Piast w rundzie finałowej zdobył 16 punktów na 18 możliwych. Ten remis w Szczecinie przerwał serię sześciu ligowych zwycięstw z rzędu. Ostatni raz śląski zespół przegrał w Ekstraklasie pod koniec marca w Gdańsku (0:2), grając nie gorzej od Lechii. Do Piasta nijak nie przystaje określenie "wyścig ślimaków".
Piast zdobył więcej punktów niż Legia i Lechia razem wzięte
Podopieczni Waldemara Fornalika dosłownie pędzą po mistrzostwo. Po rundzie zasadniczej mieli do Legii i Lechii po dziewięć punktów straty. Legioniści w finałowej części sezonu zdobyli do tej pory siedem punktów na 18 możliwych. Składa się na to zwycięstwo z Cracovią po golu z rzutu karnego w 90. minucie, wygrana w Gdańsku z Lechią 3:1, gdy wcześniej Daniel Stefański nie odgwizdał karnego gospodarzom za zagranie piłki ręką przez Artura Jędrzejczyka i remis z Pogonią u siebie. Lechia w finale jest jeszcze gorsza, bo uzbierała jedynie cztery punkty za remis z Zagłębiem Lubin u siebie i wygraną na wyjeździe nad Pogonią 4:3 (także w kontrowersyjnych okolicznościach).
Liderzy po fazie zasadniczej rzeczywiście wloką się w ślimaczym tempie. Lechia i Legia w grupie mistrzowskiej zdobyły razem mniej punktów (11) od Piasta (16).
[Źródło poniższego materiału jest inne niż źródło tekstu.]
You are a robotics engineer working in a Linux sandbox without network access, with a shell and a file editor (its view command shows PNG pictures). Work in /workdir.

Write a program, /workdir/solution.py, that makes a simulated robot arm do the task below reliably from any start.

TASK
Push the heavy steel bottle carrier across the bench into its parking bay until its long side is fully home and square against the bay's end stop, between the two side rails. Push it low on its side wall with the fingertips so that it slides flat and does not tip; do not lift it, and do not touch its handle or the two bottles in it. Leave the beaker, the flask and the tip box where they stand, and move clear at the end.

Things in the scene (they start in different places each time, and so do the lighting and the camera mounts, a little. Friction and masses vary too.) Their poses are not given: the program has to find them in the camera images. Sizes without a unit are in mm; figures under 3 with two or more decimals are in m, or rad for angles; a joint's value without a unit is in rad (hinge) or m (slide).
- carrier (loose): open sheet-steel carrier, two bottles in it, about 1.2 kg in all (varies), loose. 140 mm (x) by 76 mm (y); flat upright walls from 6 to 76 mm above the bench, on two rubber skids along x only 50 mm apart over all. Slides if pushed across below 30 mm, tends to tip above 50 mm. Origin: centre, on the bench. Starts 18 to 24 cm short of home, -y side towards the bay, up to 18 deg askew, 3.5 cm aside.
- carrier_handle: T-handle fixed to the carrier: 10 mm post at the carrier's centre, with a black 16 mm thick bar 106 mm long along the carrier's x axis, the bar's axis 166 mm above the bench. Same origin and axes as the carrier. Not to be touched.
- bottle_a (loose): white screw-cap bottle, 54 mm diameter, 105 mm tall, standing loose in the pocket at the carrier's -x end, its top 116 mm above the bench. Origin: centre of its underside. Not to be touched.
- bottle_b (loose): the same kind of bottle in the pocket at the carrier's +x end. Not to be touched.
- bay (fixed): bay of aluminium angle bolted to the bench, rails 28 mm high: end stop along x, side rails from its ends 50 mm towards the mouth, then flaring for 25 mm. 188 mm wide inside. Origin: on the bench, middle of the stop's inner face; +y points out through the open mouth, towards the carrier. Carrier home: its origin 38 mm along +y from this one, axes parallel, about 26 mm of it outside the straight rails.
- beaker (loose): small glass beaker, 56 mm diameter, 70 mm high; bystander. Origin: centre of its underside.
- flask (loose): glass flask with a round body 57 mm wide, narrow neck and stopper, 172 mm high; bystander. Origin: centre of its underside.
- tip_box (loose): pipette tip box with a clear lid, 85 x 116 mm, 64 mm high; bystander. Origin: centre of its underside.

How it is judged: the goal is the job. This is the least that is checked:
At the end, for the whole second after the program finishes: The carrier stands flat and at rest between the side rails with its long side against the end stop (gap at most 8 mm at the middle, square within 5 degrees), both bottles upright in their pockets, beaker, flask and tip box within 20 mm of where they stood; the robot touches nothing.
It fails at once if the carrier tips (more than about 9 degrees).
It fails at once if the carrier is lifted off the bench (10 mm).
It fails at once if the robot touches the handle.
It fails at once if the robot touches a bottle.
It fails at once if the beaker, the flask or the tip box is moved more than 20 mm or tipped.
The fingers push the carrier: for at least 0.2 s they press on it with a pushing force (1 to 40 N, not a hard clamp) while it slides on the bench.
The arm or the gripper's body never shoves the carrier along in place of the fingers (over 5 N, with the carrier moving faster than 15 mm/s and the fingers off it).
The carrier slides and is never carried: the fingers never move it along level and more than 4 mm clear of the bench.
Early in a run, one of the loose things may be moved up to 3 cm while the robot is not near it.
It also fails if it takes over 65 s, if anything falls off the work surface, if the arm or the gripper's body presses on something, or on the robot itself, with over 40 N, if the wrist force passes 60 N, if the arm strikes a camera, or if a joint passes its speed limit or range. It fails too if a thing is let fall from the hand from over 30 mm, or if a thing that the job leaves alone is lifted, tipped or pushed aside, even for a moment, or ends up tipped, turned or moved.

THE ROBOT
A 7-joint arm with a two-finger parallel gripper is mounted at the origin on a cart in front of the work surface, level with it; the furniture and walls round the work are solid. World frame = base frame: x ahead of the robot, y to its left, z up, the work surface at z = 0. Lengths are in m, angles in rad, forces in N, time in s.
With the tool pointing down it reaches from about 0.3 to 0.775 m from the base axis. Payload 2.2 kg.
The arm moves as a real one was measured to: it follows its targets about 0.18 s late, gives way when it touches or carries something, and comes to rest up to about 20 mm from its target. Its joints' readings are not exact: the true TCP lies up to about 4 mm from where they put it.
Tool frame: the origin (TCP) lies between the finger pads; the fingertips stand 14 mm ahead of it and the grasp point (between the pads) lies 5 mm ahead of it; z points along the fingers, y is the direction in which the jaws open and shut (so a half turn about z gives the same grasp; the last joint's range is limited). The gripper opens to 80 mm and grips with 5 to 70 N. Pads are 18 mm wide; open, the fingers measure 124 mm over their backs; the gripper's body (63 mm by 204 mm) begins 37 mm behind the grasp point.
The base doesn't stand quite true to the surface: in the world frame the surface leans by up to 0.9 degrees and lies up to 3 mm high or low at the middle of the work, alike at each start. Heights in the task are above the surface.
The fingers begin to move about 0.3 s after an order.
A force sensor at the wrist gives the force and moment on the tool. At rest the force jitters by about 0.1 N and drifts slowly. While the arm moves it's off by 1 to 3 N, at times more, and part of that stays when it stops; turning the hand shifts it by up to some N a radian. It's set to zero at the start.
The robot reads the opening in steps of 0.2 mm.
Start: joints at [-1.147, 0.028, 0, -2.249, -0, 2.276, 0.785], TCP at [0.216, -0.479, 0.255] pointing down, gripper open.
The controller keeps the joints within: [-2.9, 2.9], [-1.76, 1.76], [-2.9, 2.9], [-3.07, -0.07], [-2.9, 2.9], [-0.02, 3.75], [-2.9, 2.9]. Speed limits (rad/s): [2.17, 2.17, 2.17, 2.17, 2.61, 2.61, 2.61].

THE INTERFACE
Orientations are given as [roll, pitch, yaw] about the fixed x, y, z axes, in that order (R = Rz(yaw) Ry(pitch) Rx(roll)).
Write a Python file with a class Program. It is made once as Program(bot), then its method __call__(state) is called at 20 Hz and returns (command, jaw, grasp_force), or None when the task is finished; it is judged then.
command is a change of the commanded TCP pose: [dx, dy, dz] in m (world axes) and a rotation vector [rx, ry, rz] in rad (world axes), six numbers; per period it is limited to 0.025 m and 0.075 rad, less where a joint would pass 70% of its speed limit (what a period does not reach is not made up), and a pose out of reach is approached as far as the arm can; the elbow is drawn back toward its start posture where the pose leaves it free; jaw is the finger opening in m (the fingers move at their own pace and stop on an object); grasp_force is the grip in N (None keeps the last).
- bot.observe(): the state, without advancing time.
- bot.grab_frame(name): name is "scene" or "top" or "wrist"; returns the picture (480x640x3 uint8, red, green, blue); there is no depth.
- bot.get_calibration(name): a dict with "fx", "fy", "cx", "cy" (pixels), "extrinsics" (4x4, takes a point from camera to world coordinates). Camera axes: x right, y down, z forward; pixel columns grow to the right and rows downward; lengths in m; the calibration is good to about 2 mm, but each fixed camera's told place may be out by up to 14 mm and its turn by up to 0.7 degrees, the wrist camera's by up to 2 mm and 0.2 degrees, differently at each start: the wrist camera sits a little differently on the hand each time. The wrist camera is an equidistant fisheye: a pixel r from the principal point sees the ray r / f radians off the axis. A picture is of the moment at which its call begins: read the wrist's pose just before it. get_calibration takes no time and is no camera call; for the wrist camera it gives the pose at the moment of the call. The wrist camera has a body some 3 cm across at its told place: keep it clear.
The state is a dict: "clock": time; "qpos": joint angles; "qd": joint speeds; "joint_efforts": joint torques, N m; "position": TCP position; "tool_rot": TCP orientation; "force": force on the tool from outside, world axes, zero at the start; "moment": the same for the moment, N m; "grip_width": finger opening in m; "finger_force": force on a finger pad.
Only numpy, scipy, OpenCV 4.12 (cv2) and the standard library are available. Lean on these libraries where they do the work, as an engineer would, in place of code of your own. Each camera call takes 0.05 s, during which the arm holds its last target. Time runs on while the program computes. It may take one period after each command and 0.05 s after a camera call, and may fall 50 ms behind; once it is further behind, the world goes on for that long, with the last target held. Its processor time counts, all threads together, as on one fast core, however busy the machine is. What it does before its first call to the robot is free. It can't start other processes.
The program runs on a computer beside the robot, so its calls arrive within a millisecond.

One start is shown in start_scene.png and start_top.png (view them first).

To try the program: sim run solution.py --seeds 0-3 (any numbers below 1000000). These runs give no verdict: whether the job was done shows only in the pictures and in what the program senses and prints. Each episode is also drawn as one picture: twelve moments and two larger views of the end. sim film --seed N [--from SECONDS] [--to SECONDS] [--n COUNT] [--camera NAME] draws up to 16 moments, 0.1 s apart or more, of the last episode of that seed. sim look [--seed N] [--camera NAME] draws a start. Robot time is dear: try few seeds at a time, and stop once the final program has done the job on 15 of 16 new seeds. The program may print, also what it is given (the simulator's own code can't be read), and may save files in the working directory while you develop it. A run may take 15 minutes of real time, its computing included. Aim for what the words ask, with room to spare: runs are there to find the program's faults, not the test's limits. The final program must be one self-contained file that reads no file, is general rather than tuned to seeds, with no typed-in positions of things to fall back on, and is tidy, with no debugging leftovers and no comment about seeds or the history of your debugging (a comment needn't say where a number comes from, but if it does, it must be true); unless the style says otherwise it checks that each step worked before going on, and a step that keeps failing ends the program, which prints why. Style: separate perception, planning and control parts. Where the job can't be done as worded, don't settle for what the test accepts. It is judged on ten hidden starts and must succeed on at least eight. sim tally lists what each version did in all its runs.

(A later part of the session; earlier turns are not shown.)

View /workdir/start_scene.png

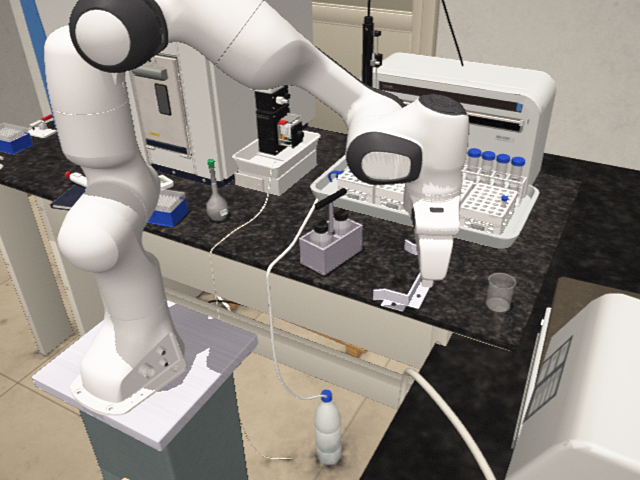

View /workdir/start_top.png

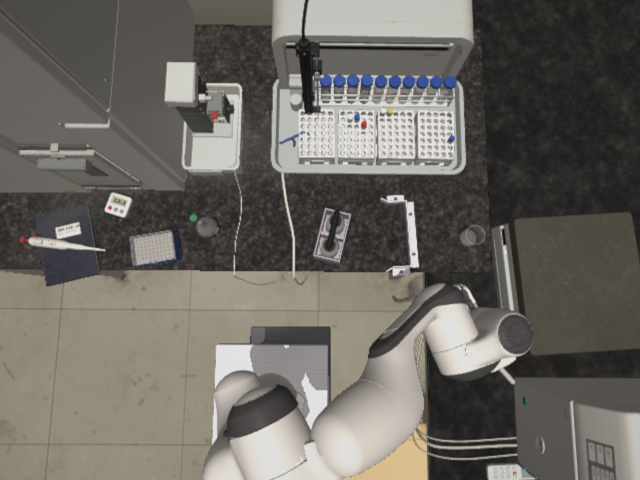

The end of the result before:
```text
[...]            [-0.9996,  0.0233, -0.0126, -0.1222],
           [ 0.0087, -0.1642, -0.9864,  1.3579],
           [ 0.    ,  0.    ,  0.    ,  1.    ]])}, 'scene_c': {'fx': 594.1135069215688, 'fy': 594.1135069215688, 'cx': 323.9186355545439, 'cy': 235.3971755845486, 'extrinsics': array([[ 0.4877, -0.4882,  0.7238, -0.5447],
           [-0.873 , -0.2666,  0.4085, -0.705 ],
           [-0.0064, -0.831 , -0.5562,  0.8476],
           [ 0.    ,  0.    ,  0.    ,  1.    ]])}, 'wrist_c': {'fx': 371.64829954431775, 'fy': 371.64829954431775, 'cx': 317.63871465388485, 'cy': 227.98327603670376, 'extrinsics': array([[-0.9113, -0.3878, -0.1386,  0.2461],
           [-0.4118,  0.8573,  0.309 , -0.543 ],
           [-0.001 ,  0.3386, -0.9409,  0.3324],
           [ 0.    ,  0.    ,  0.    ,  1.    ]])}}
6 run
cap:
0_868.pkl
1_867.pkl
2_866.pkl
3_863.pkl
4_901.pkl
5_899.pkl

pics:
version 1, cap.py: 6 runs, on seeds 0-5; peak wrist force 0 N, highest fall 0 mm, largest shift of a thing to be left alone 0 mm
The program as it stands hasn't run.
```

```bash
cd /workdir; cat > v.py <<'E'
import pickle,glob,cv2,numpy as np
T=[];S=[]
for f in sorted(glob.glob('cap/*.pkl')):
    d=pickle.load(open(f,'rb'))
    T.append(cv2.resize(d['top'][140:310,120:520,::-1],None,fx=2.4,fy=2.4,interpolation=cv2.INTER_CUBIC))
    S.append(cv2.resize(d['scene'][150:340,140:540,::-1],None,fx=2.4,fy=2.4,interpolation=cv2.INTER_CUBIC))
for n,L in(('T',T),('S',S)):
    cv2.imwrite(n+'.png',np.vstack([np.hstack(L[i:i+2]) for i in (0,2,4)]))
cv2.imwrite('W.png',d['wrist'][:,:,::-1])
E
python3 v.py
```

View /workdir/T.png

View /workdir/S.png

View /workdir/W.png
W teorii więc o tytuł walczyły aż trzy zespoły (obecnie już tylko dwa), ale w praktyce tylko jeden.
Piast najwięcej strzela i najmniej traci
Dość powiedzieć, że gdyby wciąż dzielono punkty w Ekstraklasie, Piast byłby mistrzem już w środę, a po przedostatniej kolejce tabela wyglądałaby tak:
Piast ma także najwięcej strzelonych goli w tym sezonie ze wszystkich drużyn w grupie mistrzowskiej (56) i najmniej straconych w całej lidze (33).
Marcin Baszczyński przewidział, że Piast może wygrać ligę
Przed ostatnią kolejką gliwiczanie mają historyczną szansę na pierwsze mistrzostwo Polski. Wszystko jest w ich rękach, co znając realia naszej Ekstraklasy, nie musi być atutem. Sam jednak fakt, że zespół Fornalika jest o krok od tytułu, jest już wydarzeniem bez precedensu. W połowie kwietnia taki scenariusz przewidywał w rozmowie ze Sport.pl Marcin Baszczyński. - Piast może włączyć się jeszcze do walki o mistrzostwo. Przed nami teraz już tylko pojedynki bezpośrednie wśród najlepszych w grupie mistrzowskiej. Piast stać na zwycięstwa, nawet z tymi najmocniejszymi, jak Legia i Lechia. Zespoły z Ekstraklasy obawiają się w tym sezonie Piasta i traktują go jako bardzo niewygodnego przeciwnika. W naszej lidze nie raz już przekonaliśmy się, że wszystko jest możliwe, więc nie można też wykluczyć, że Piast powalczy jeszcze o tytuł - przekonywał komentator Canal+.
Piast walczy o mistrzostwo i nie bierze udziału w wyścigu ślimaków Lechii i Legii. On ma swoje tempo, dzięki któremu już w niedzielę może świętować największy sukces w historii klubu.